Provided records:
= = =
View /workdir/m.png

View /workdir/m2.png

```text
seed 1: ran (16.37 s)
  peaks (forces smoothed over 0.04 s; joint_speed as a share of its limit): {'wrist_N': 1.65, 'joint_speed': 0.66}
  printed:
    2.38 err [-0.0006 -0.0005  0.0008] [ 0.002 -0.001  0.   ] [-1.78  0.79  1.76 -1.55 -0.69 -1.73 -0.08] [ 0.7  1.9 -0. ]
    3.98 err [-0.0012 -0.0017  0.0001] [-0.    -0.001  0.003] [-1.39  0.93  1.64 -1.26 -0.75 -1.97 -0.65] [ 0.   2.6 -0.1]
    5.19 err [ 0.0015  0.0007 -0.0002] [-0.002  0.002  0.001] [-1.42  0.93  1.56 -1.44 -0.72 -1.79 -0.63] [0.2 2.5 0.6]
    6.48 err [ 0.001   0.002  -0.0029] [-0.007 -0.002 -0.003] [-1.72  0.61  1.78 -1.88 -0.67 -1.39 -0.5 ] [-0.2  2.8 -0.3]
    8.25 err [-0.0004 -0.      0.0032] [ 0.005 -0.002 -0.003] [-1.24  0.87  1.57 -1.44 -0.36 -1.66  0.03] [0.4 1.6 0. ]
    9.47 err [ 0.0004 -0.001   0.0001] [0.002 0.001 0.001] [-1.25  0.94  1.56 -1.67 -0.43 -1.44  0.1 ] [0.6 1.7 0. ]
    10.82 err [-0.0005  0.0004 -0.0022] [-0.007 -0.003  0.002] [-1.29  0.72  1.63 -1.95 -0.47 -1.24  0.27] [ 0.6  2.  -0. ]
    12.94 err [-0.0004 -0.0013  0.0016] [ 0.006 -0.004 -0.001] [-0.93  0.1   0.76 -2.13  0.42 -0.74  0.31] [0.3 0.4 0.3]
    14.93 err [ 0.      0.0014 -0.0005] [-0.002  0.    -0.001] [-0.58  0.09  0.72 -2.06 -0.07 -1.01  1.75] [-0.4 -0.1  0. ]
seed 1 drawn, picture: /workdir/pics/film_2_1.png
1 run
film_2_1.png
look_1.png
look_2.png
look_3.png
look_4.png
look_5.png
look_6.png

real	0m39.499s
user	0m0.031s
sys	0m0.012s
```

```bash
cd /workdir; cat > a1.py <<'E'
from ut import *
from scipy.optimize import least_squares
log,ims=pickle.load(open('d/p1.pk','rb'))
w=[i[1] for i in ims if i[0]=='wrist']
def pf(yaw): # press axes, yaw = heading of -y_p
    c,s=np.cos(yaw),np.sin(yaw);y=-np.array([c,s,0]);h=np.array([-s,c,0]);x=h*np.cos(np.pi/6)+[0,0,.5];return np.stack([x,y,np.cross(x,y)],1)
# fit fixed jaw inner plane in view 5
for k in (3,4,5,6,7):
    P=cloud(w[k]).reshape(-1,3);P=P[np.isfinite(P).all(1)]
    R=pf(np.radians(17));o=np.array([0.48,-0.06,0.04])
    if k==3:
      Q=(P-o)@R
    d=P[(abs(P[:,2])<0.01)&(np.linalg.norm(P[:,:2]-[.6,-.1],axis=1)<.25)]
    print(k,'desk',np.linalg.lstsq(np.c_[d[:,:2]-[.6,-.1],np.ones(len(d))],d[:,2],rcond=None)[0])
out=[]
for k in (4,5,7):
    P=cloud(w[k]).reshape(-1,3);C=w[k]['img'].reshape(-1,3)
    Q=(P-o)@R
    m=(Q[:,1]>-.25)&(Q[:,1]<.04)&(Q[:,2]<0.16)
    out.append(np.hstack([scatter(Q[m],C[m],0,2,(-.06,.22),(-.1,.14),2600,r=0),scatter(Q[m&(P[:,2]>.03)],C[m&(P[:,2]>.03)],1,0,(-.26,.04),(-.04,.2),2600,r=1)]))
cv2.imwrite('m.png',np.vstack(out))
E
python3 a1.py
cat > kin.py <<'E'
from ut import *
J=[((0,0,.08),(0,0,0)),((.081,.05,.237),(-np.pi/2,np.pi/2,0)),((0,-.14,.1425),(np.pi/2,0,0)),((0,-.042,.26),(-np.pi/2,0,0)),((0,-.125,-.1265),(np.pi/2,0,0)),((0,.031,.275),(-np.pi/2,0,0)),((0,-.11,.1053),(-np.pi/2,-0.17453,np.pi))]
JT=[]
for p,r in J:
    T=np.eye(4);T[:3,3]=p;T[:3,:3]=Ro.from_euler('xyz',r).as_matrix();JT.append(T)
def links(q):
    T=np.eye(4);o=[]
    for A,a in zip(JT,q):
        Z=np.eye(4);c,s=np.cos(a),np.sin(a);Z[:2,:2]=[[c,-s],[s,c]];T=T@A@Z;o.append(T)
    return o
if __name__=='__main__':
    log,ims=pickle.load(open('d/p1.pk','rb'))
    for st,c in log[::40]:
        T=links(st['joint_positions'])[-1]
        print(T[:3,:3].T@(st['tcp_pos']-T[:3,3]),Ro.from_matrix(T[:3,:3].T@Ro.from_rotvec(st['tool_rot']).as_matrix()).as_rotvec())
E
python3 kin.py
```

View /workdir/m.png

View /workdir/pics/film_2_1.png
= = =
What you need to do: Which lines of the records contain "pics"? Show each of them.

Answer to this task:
seed 1 drawn, picture: /workdir/pics/film_2_1.png
View /workdir/pics/film_2_1.png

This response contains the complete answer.